Gandhi and the Viceroys

From the first British Viceroy whom he encountered Gandhi received a decoration; the last, ten years ago, sat beside his funeral pyre. During the stormy intervening period he came into contact, and often into conflict, with six others; Francis Watson describes how each relationship marked a different stage in the long historical process that culminated in 1947.

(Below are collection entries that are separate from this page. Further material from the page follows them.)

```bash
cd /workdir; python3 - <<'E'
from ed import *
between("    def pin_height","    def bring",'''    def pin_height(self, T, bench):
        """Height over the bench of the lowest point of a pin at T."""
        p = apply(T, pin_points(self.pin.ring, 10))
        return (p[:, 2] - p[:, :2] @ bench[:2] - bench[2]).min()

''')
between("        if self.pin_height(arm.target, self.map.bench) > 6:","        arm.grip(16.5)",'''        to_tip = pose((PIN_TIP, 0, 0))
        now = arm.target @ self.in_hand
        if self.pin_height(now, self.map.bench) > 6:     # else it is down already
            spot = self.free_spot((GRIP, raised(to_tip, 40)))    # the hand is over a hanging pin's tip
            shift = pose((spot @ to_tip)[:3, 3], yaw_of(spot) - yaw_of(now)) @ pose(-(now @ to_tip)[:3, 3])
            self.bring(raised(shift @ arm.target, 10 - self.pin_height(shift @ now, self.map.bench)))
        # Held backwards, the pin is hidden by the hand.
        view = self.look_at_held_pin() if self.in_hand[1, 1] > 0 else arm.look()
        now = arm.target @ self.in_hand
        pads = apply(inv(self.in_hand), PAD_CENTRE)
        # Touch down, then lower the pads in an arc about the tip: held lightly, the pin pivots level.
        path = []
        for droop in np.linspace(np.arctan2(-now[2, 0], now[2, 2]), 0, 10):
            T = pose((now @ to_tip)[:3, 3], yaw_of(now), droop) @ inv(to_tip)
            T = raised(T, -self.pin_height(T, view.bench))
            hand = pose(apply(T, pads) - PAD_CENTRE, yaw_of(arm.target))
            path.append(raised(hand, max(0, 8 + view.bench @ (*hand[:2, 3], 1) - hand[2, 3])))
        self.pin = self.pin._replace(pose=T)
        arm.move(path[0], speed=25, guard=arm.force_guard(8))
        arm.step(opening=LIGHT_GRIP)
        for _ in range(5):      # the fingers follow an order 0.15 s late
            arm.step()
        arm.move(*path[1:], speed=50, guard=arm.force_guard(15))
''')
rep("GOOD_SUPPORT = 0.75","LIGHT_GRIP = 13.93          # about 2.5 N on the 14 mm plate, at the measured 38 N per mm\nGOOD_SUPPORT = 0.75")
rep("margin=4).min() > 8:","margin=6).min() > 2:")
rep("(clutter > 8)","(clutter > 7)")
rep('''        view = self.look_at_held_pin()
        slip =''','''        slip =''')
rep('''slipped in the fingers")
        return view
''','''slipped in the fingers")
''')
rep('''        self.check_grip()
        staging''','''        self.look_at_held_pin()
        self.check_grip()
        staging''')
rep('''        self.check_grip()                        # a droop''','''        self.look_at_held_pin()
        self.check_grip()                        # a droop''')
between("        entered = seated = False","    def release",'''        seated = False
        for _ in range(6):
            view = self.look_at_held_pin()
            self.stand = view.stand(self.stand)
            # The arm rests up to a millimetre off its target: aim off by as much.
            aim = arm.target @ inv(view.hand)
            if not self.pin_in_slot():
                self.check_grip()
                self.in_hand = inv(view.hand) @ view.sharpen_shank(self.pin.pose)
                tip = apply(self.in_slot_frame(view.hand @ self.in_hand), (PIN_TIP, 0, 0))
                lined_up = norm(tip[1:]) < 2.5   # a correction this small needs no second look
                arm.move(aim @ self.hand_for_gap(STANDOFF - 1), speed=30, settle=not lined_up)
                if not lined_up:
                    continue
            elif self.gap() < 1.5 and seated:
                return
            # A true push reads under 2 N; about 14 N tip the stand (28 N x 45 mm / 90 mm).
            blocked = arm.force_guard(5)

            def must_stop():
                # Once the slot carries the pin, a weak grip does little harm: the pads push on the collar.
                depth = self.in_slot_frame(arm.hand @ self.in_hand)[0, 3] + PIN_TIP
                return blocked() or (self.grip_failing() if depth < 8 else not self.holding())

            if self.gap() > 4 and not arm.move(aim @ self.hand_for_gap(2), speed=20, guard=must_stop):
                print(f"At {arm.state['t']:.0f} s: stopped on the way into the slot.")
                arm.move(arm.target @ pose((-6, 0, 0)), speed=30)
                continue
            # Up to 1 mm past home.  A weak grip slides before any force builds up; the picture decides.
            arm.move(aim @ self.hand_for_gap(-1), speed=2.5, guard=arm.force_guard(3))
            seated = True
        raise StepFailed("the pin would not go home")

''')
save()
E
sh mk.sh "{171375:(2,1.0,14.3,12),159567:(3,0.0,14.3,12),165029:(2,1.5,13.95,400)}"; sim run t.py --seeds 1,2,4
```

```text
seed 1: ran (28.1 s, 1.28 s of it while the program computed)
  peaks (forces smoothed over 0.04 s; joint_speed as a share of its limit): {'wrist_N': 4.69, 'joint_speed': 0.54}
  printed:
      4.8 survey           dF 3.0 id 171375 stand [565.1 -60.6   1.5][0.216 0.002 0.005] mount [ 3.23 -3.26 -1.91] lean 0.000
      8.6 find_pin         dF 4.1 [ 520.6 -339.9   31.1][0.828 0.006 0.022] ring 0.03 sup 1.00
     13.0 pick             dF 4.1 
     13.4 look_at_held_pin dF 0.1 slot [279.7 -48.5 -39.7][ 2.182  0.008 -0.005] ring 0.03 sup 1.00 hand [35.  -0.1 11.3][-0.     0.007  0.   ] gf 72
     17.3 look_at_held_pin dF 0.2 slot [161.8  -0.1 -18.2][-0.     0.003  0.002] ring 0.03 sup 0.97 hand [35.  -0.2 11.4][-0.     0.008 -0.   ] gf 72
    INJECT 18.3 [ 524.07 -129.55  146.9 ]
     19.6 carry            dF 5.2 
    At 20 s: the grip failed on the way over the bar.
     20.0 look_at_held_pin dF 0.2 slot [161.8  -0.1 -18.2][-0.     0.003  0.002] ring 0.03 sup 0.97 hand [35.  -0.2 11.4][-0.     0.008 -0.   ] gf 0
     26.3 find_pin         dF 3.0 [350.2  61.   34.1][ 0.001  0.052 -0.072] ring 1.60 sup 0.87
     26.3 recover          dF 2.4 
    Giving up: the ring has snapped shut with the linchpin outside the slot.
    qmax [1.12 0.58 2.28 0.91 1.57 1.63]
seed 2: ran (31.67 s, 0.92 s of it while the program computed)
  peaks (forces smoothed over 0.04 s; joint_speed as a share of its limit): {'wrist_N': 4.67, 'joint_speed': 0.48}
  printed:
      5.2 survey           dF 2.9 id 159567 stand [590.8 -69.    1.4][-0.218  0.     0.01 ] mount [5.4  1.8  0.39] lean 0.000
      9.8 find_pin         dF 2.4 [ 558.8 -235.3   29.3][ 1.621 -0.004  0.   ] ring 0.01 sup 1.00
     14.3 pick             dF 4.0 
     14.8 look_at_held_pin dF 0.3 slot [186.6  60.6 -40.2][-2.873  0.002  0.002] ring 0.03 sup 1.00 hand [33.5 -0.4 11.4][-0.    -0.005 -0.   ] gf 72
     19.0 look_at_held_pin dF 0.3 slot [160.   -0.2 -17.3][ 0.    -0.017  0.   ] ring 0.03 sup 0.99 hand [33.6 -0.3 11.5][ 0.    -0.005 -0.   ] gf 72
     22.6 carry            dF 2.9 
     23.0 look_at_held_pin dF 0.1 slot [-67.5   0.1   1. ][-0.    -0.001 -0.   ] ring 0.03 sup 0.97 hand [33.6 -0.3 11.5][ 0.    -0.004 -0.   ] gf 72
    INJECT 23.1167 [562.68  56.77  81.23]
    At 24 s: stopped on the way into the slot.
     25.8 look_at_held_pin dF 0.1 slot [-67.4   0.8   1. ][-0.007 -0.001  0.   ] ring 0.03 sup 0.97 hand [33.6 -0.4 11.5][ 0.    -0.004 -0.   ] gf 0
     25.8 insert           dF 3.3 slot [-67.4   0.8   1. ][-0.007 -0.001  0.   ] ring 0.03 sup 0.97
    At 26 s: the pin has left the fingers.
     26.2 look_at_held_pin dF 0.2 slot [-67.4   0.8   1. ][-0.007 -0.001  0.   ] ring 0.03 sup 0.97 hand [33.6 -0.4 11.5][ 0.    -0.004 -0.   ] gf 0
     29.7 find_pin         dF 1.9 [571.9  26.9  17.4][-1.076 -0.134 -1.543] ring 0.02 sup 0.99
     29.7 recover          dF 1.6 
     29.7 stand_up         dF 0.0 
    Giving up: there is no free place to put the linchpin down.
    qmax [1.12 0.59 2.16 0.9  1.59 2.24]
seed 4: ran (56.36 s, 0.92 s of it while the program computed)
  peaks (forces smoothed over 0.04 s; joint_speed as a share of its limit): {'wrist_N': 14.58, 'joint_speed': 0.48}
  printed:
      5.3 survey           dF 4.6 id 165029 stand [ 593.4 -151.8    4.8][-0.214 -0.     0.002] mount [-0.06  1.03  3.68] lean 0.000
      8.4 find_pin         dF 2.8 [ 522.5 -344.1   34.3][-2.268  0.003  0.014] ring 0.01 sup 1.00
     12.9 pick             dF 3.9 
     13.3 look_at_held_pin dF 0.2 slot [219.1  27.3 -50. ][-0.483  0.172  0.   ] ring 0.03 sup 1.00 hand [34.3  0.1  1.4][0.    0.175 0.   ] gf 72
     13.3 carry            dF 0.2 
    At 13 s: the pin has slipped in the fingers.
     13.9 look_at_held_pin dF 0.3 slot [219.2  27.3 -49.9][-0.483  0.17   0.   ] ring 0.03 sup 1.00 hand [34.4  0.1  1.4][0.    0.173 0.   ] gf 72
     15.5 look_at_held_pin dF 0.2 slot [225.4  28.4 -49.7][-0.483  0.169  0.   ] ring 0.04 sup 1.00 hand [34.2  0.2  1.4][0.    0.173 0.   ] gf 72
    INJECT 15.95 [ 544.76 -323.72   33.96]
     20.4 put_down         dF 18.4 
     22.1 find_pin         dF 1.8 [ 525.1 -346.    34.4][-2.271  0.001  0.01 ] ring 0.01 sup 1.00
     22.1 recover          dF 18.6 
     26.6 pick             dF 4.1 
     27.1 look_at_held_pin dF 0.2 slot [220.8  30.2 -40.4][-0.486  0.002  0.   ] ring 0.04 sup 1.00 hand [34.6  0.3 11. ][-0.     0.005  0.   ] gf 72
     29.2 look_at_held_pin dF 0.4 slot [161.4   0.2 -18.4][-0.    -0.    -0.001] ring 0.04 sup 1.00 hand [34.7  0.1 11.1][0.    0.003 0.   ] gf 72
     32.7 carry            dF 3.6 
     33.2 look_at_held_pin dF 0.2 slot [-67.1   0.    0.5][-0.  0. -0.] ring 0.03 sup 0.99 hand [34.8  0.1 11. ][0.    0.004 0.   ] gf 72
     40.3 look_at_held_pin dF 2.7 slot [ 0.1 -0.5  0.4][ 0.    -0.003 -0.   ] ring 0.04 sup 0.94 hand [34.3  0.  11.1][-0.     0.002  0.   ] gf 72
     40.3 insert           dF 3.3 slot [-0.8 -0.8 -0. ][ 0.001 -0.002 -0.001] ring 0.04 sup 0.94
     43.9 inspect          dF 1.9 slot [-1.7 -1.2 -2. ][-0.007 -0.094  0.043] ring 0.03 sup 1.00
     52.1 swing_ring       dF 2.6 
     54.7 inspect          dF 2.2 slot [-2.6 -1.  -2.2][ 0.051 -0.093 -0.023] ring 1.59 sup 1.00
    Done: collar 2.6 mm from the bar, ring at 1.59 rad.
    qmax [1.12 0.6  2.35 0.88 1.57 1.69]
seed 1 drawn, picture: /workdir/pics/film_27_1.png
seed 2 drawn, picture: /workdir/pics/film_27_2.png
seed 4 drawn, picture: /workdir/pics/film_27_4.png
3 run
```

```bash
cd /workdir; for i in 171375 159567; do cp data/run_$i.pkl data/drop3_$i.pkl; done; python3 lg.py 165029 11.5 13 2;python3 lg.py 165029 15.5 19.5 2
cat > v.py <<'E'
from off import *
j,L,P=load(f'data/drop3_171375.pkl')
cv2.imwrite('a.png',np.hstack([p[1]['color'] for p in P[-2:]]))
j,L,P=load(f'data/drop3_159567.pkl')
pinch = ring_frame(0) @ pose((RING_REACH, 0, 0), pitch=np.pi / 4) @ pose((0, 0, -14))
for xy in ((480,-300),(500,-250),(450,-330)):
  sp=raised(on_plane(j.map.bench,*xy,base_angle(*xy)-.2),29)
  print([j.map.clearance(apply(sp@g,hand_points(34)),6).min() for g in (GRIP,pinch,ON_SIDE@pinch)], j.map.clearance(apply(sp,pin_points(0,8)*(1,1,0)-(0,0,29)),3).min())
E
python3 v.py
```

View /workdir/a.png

It is ten years since Mohandas Karamchand Gandhi was assassinated by one of his own countrymen in the capital of an independent India. It is nearly twenty-seven years—no more—since that other New Delhi event, during Lord Irwin’s Viceroyalty, characterized in the House of Commons by Winston Churchill as “the nauseating and humiliating spectacle of this one-time Inner Temple lawyer, now seditious fakir, striding half-naked up the steps of the Viceroy’s palace, there to negotiate and to parley on equal terms with the representative of the King-Emperor.”

In the course of Gandhi’s Indian career (he was in his forty-sixth year when he returned to his homeland early in 1915), he had contacts of some kind with the last eight Viceroys and Govemors-General of British India—three before the Irwin watershed (Hardinge, Chelmsford, Reading), and four afterwards (Willing-don, Linlithgow, Wavell, Mountbatten).